Se solicitó también la activación de los protocolos idóneos para prevenir futuras afectaciones a la esfera jurídica, personal e íntima de la suscrita, y se eviten comentarios despectivos, misóginos, denigrantes contra la denunciante y cualquier otra mujer dentro o fuera de Morena.
En la justificación de estas medidas cautelares está la situación de emergencia de violencia de género perpetrada en contra de la víctima, cuyas particularidades configuran elementos de violencia sexual y violencia política en razón de género, razones por las cuales es urgente que se establezcan las medidas aludidas con el fin de brindar seguridad a su integridad y resguardo de cualquier acción u omisión que atente contra su dignidad a partir de la presentación de la denuncia”.

La denuncia es acompañada de diversas pruebas documentales, testimoniales y confesionales. En el interior de Morena se da como un hecho que se procederá a expulsar a Gabino, hay elementos suficientes y sería una pésima señal si AMLO interfiere para lograr una sanción menos drástica, la Comisión de Honestidad y Justicia es presidida por el antropólogo y sociólogo Héctor Díaz-Polanco, de trayectoria intachable.

La misoginia parece ser un problema serio en los altos mandos de Morena, por lo que salida de Gabino no parece suficiente. Ya se mencionan a posibles relevos, entre ellos el coordinador metropolitano, Leonel Serrato, quien se ganó en las redes sociales el mote de #LordVagina por la lapidaria descalificación en contra de la priista Rebeca Terán; otro prospecto es Jean Castilla Jongitud, el nieto consentido de Carlos Jongitud Barrios.

MORENA Y LA SUCESIÓN DEL 2021

El caso de Gabino se colocó en medio de la lucha interna por la candidatura de Morena a la gubernatura en el 2021, son varios los grupos que se están dando con todo, lo que refleja que no hay unidad ni un liderazgo fuerte de ese partido en SLP, el dirigente Serrano no ata ni desata nada.

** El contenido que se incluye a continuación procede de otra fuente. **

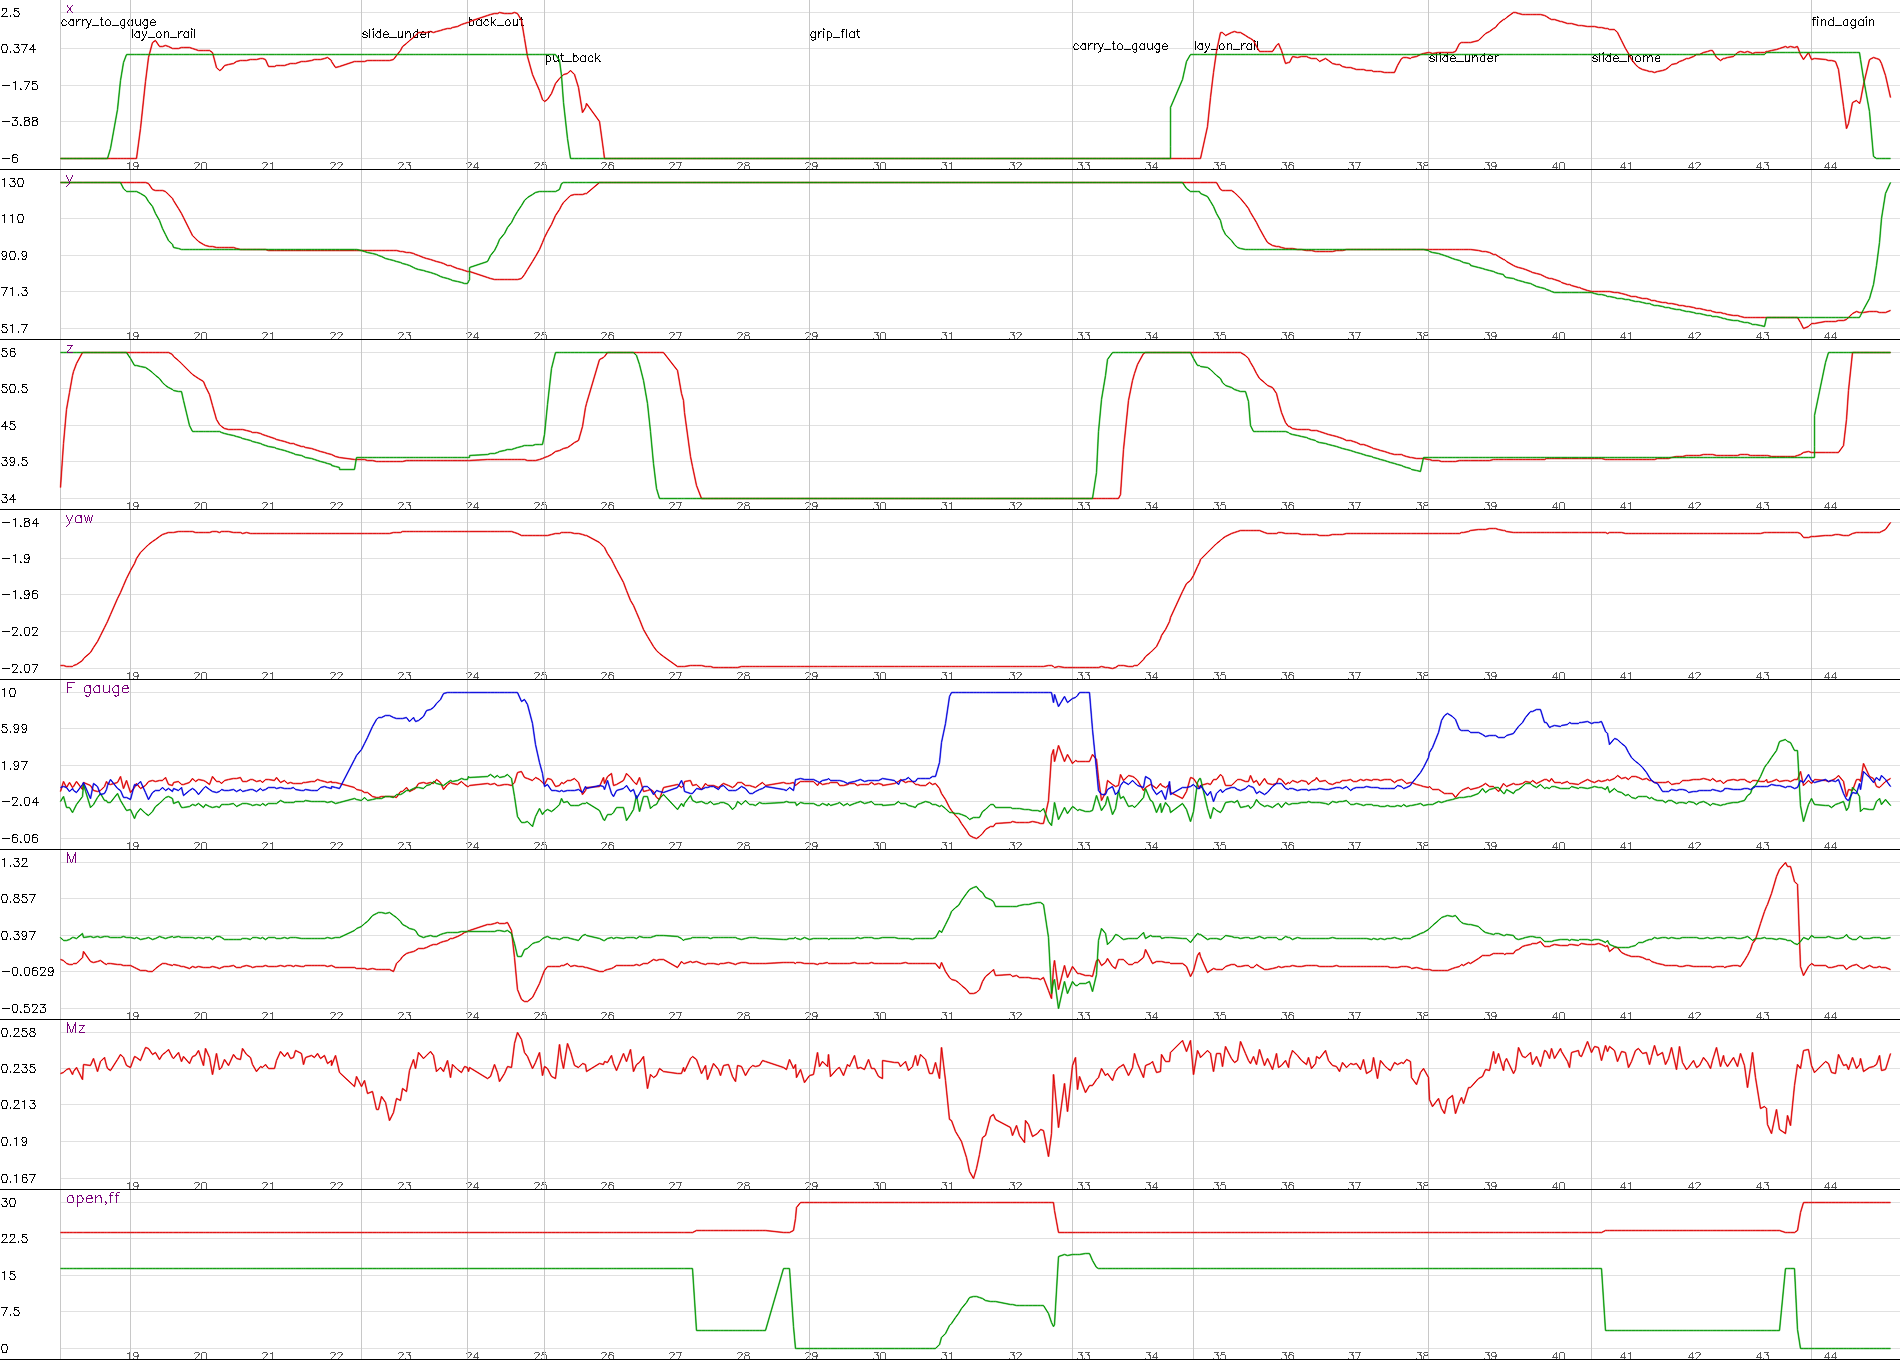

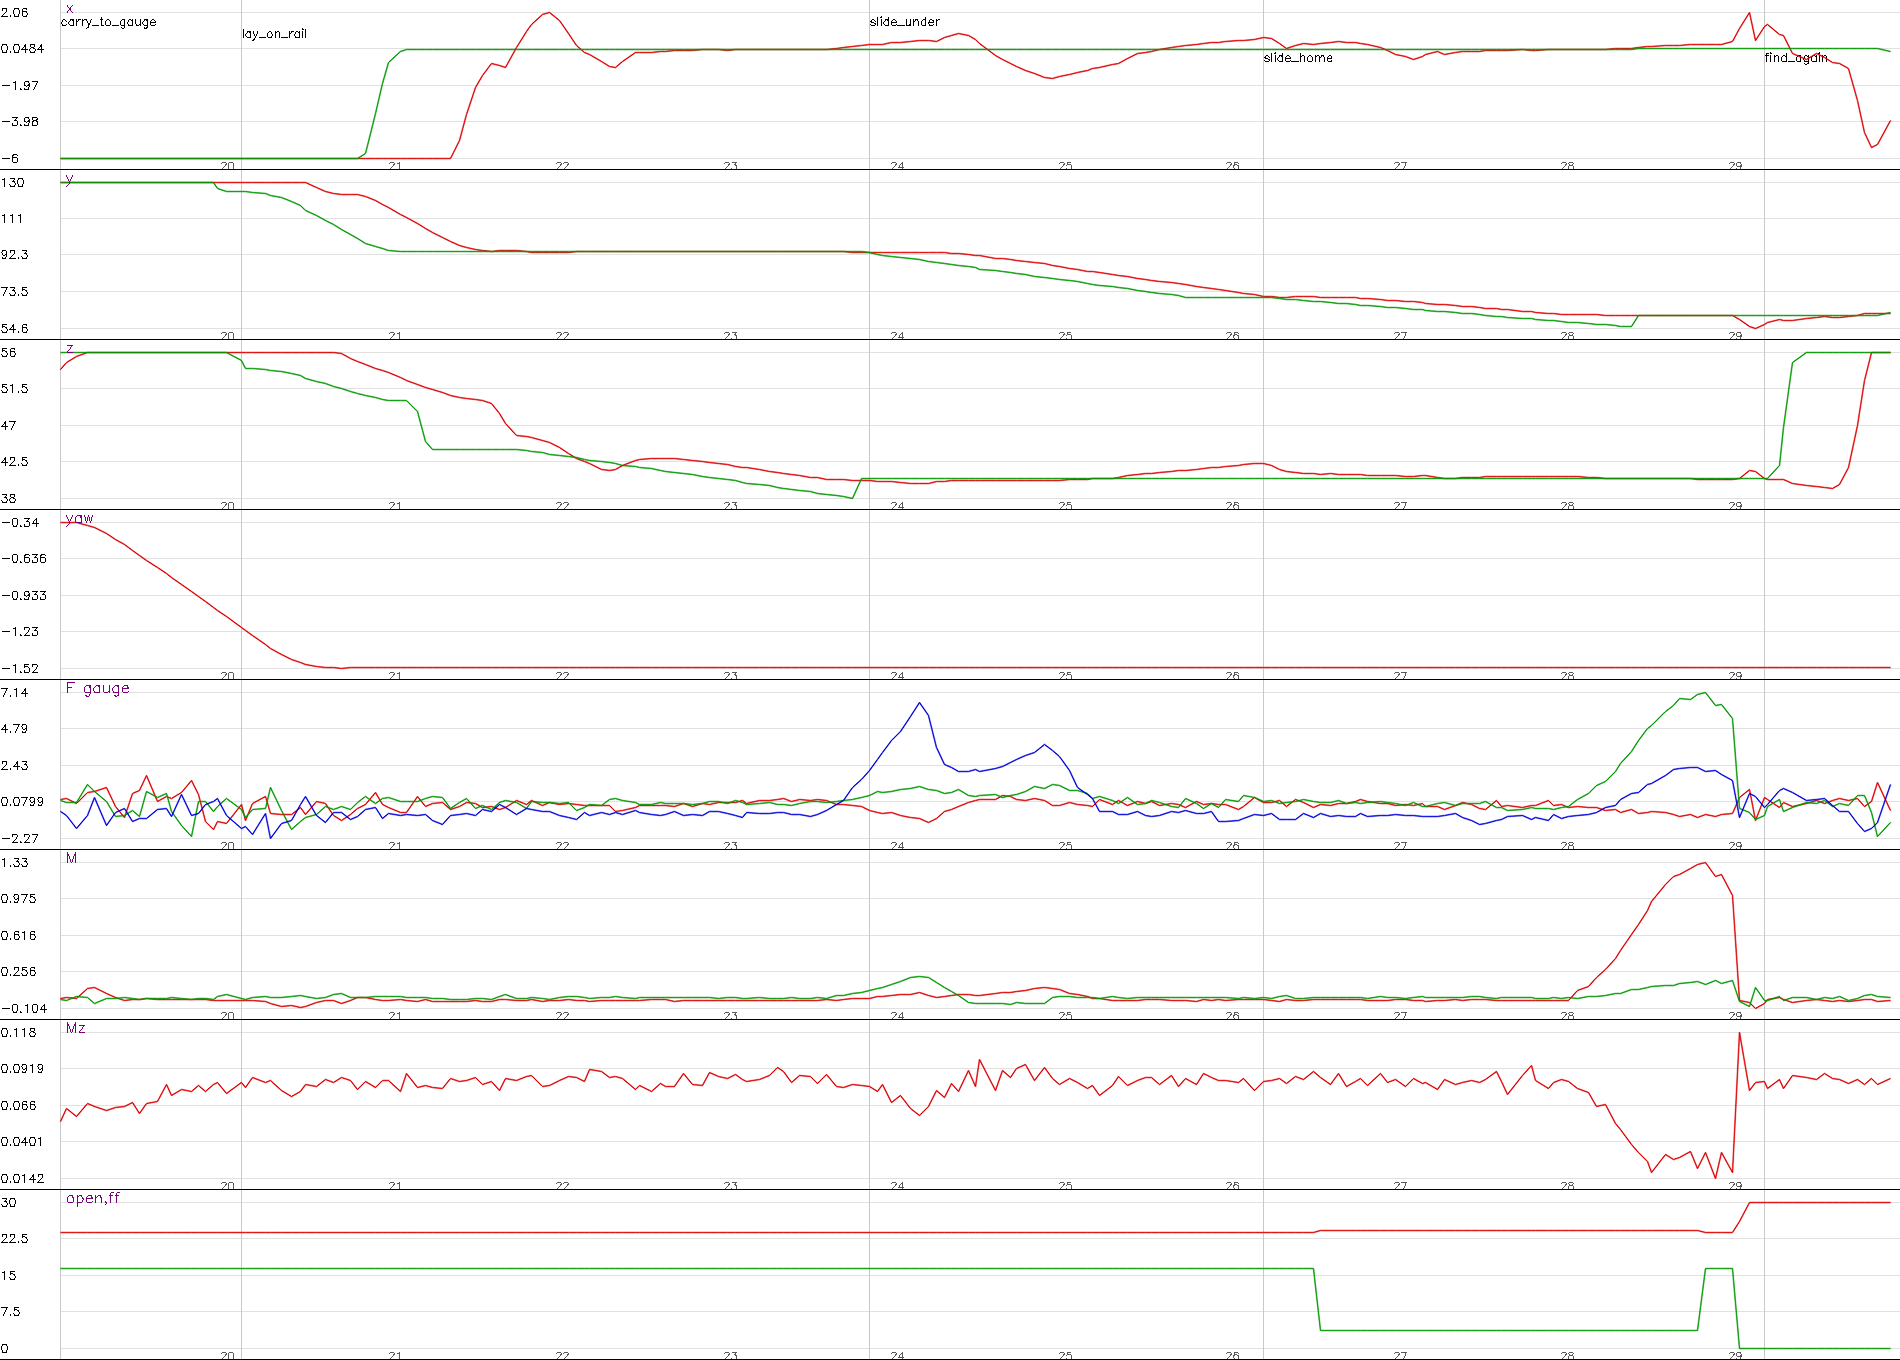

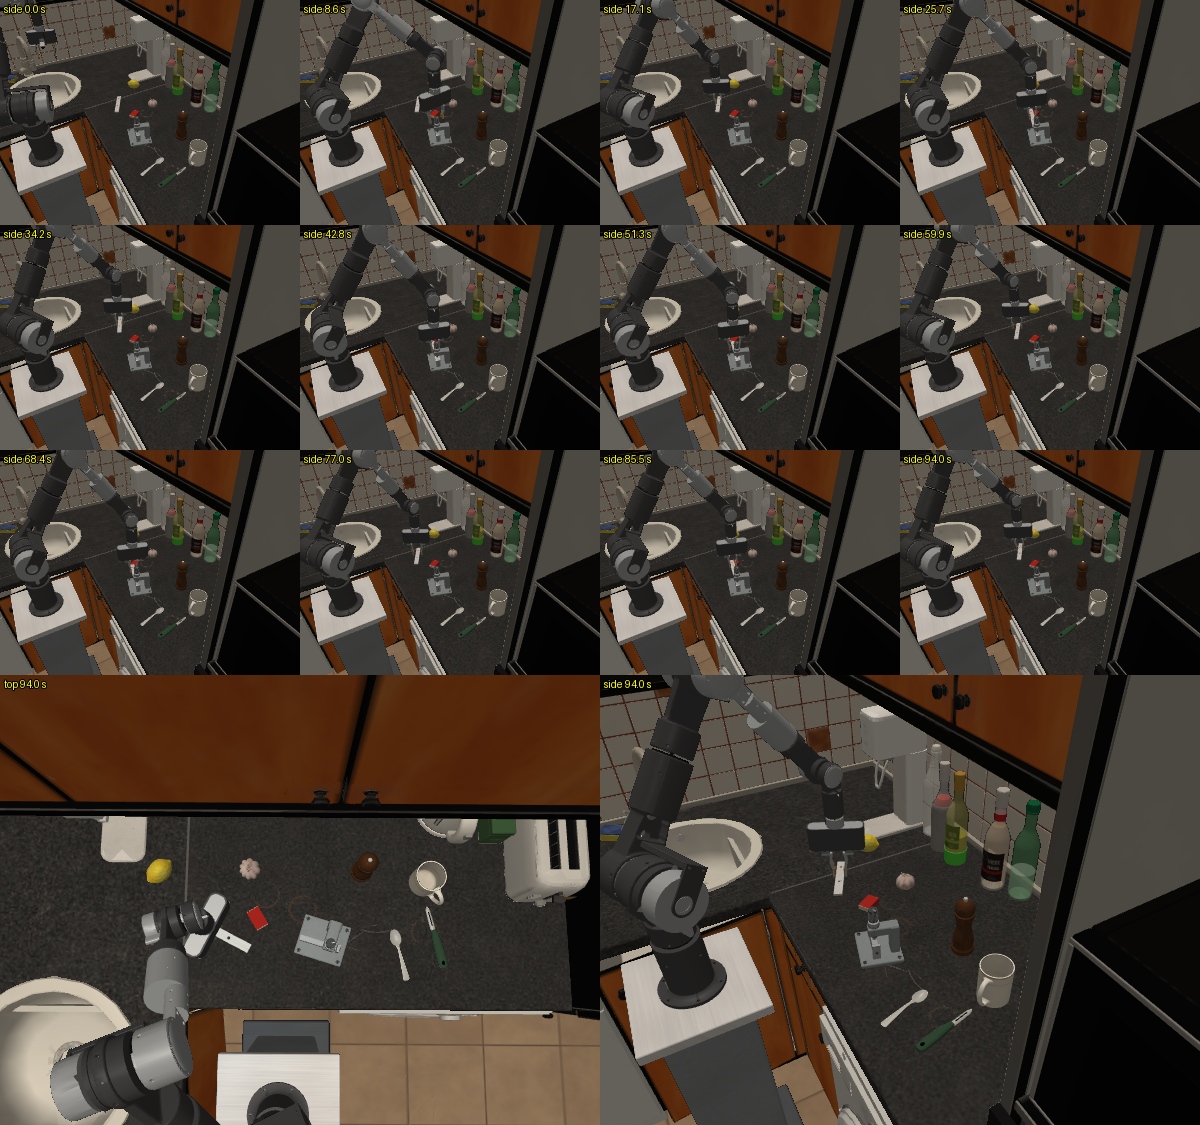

El senador Ricardo Monreal habría hecho una alianza con los Macabeos del PRI que durante un tiempo se fueron al PRD, y su gallo es Juan Ramiro Robledo Ruiz, quien piensa que ahora sí es su gran oportunidad, es muy cercano a AMLO.

También estaría listo Esteban Moctezuma Barragán, presente en el mitin de Fundadores, lo placeó AMLO como un posible candidato. Es conocido por las elites potosinas, lo ven con buenos ojos, es parte de ellas. En el otro extremo, están Primo Dothé, Leonel Serrato y Sergio Serrano, subordinados del ex gobernador Horacio Sánchez Unzueta. En este grupo no está claro quién sería su candidato, Leonel ya se destapó, Dothé va por el mismo camino, lo cierto es que no estarían a la altura.

La carta ya no tan oculta de Sánchez Unzueta, sería su sobrino político Xavier Nava, su pragmatismo no tiene límite, se forjó en las filas de Elba Esther Gordillo, tutelado por Emilio Zebadúa, de la #EstafaMaestra, se hizo gallardista y luego ganó la alcaldía con el apoyo del PAN. No es descabellado que, por la carga simbólica del apellido, termine aceptándolo AMLO como candidato a la gubernatura.
¿Y qué dice la militancia de base de Morena?, esa no cuenta, no tiene voz ni voto.